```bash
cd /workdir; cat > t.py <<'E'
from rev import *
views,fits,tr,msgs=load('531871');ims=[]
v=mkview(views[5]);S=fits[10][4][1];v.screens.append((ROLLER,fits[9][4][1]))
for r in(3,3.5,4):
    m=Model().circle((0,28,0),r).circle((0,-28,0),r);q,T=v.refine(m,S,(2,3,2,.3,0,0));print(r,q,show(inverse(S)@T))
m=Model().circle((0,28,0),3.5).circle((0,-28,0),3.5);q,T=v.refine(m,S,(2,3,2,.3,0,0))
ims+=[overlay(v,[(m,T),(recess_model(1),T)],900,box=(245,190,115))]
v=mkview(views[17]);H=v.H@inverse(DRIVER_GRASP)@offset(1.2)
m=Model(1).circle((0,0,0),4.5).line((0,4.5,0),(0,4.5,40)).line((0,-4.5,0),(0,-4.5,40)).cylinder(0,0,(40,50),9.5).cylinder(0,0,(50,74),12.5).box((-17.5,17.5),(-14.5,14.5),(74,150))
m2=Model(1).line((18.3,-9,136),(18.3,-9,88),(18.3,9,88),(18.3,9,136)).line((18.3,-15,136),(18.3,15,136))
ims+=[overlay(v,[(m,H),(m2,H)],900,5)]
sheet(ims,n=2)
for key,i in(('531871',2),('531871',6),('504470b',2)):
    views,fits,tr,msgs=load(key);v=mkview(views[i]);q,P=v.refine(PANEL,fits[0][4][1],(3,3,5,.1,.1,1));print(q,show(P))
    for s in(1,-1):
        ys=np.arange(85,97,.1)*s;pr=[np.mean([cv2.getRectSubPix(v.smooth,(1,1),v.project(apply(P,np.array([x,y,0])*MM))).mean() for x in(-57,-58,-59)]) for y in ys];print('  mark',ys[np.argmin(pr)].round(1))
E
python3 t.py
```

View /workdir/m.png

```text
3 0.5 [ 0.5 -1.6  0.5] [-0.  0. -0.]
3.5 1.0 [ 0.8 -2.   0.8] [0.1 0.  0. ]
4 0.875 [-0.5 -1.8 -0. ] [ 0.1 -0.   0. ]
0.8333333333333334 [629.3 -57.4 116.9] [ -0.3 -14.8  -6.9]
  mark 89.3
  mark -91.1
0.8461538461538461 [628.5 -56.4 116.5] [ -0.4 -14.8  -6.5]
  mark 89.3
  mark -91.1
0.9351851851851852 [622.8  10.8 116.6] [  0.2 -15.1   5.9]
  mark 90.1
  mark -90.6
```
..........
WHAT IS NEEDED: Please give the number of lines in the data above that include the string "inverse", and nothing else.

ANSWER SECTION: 2